Man....I had an awful day yesterday. It all started with the weather.
IT WAS BEAUTIFUL OUTSIDE. You might be wondering why that upset me. I guess after living in the coldest winter known to man, waking up to 40 degree weather hit me like a brick. I instantly felt excited about being able to go outside. I thought "What do I want to do with my Sunday?" A list of things I can only do in America came to mind, making me instantly hysterical with homesickness. This is how my list began:
-Go to the dog park with Turtle
-Sit on the porch with my sister and the pups
-Invite friends over for "Sunday dinner" with Lauren
-Go to the farmer's market, and buy fresh veggies
-Get coffee with Aaron at Same and Zoe's
-Drive out and spend the day with my mom
-Play volleyball with Amanda, followed by Mexican food
-Drive somewhere, just to drive somewhere
-Etc, etc, etc...
So I cried. A lot. I havent had internet all week, but my phone occasionally picks up wireless, so I was able to get enough of a connection to call my sister at 6am her time. I told her about my frustrations for about a half an hour. Suddenly, Emilija called. She sounded so happy!! I killed her mood by crying to her as well. Thankfully, her mom instincts kicked in, and she was at my apartment within 10 minutes to rescue me.

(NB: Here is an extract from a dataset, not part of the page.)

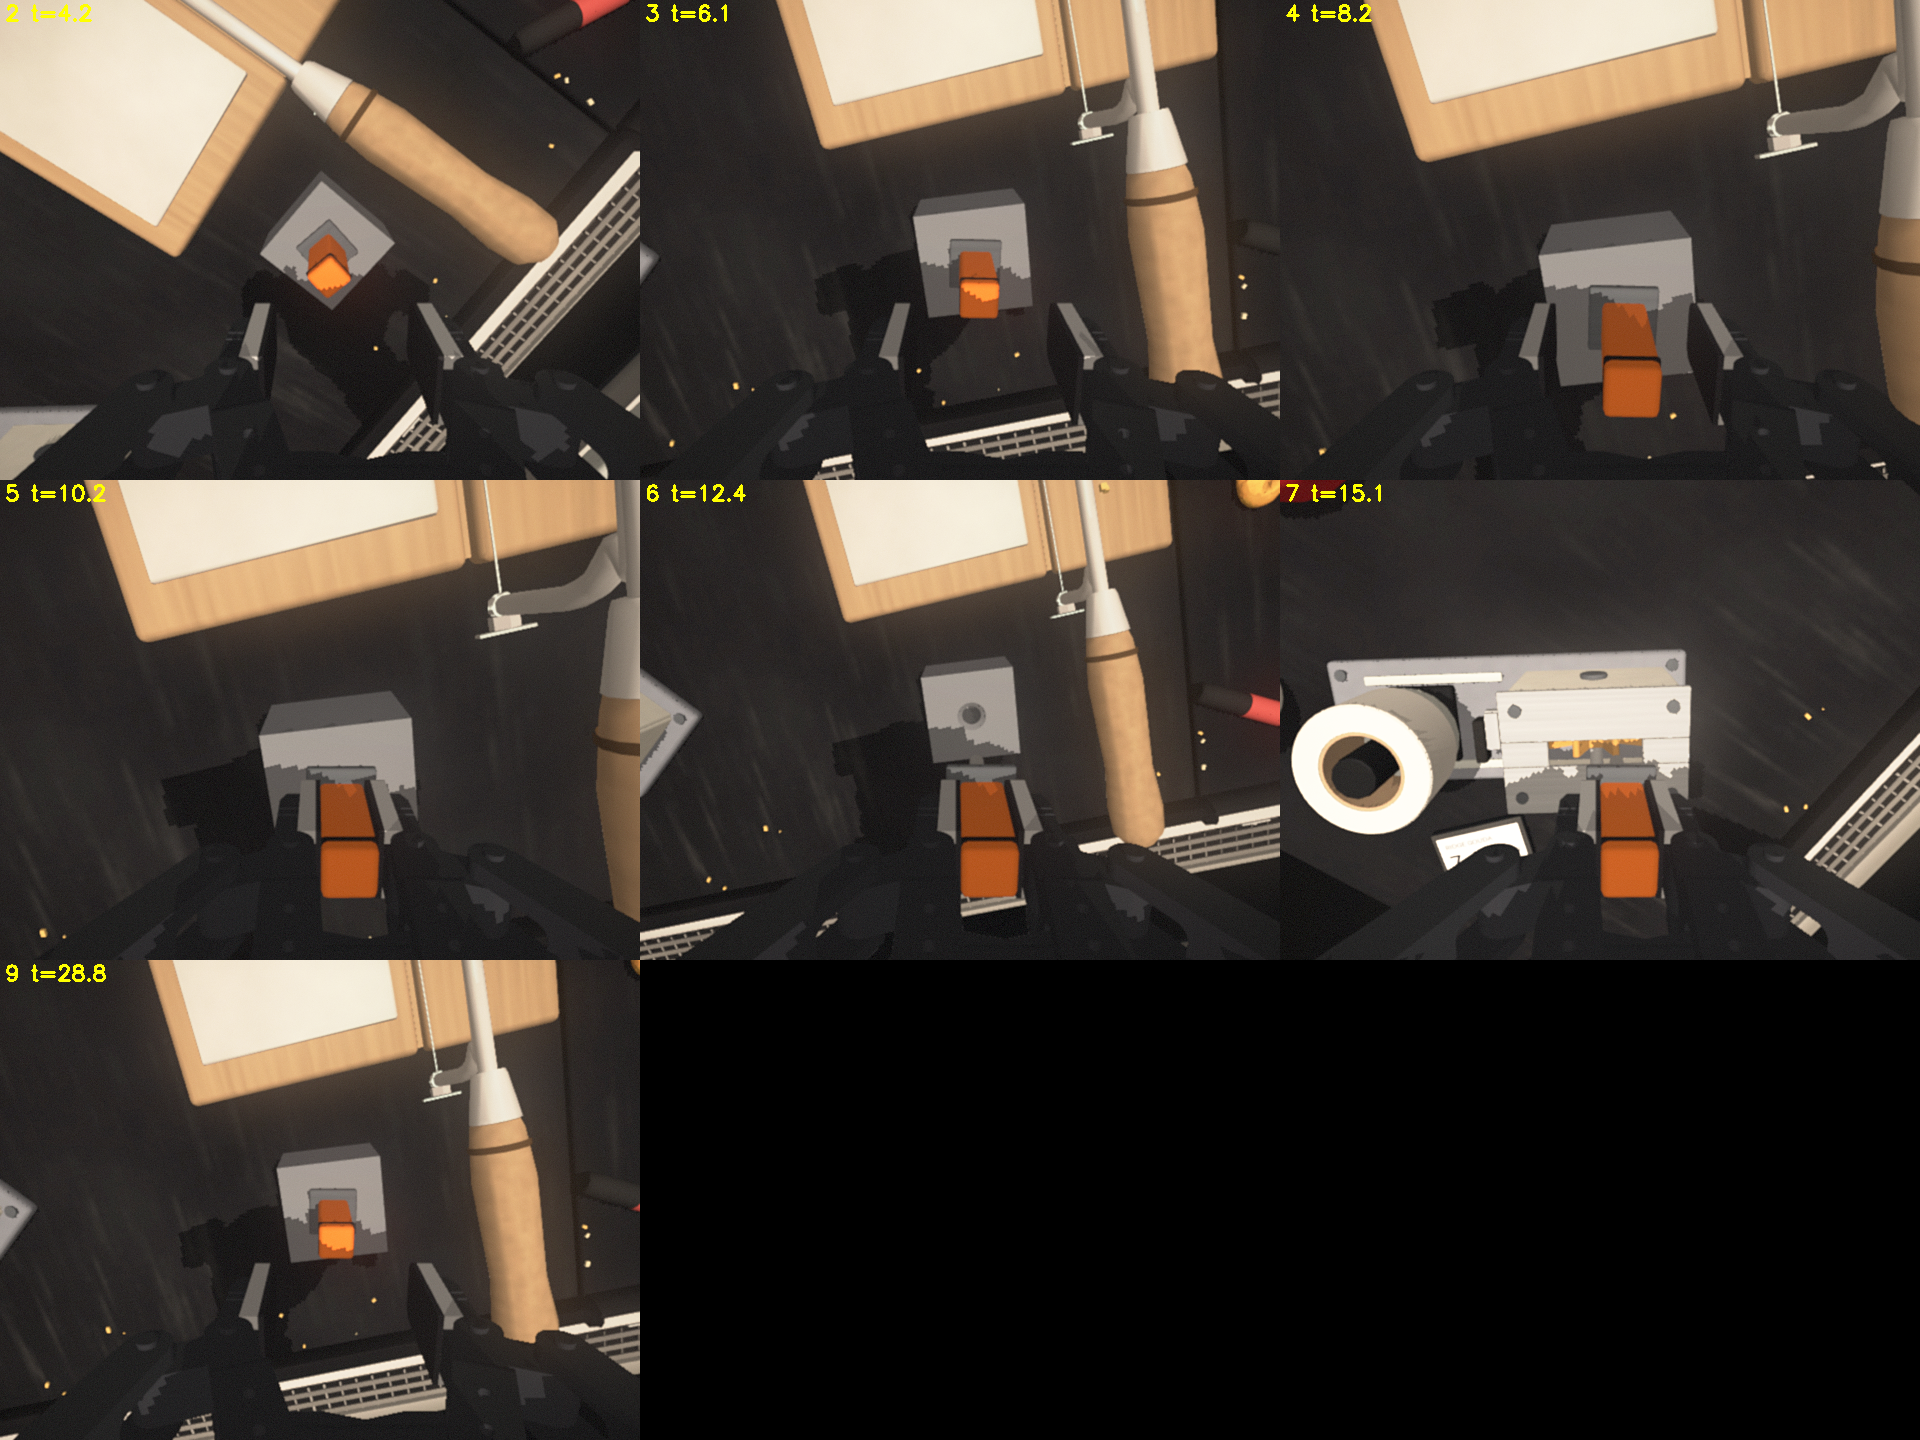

It's really difficult for me to put my pride aside and admit when Im having a hard time. I also hesitate on telling people here, because Im afraid people will just think "OH, she's going to go home." The term "ET" here stands for "early termination." It is probably the most talked about subject among Peace Corps volunteers. People make bets on who will be the first or the next to go, and I hate feeling like I'm going to end up on someone's list one day. I don't even know why I care, but it adds to my refusal of wanting to talk to anyone about being homesick.
The thing is, I feel like I'm far more attached to my family back home than some people can understand. Some volunteers here are more independent from their families. Although I view myself as someone who is independent and strong, I have no shame admitting that I am deeply connected to my family and friends in America. Before coming here, I always spoke with my mom AT LEAST once a day. I saw her, my sister, and my grandmother frequently. My aunts and cousins also join in about once or twice a week for family dinners somewhere nice....not to mention, every holiday was another excuse for us to all get together over some good food and wine. I had a solid group of friends whom I saw regularly. My dog is the love of my life, and I planned everything in my life around spending time with her. I can't help but feel like I am missing out on so much by being here....like everything at home is changing drastically, and I'm missing all of it.
The thing is, I know I'm missing out on a lot. I know nothing will be the same when I get back. I also know I'm experiencing a lot by being here. I'm in love with my city, my counterpart, my school, and a select few individuals who have invested time in getting to know and support me. Some days, like yesterday, are far too overwhelming for me though. I often fight the urge to call my family, look at photos, of think about everything I miss. Then, some days, I cave.
When you are going through PC training, the admin people will often ask you how you will deal with being stressed, homesick, or depressed. Naturally, I answered honestly:
-I'll find a new hobby.
What a volunteer is not aware of is the lack of resources for those activities. For instance, it's taken 5 months for me to find acrylic paint here. I just bought it last week while I was in Skopje. Yesterday, my first thought was to paint, however, I had no surface to paint on. Canvases don't exactly exist here, which leaves me with cardboard boxes or regular paper....not exactly fulfilling. So I decided to cook, which again provides a lack of resources. Although I must give myself credit for finding ways to cook a good meal here, on my bad days, I often want something familiar....like a casserole, yet they do not sell the required ingredients here. I cant even get fresh produce right now, other than apples, because of the winter. Even the cabbage here is turning brown. I then turn to exercising, which by the time I think about it, I cant even motivate myself. In America, I made myself go to the gym, but I dont have that option here. So instead, I find myself turning on a movie, which is exactly what PC told us not to do.
I know that the warmer days will be good for me. I know being outside is what I need. The dance studio should be final this week, which will provide the exercise I need. I also need to really get back into my other projects, like the animal facility. I know I'll have my bad days, and I know I'll have my good days. The purpose of this post is to vent without worrying what people will say, even if I end up on someone's ET list. I think it's important to be honest with yourself, especially through writing. Already, I feel MUCH better today.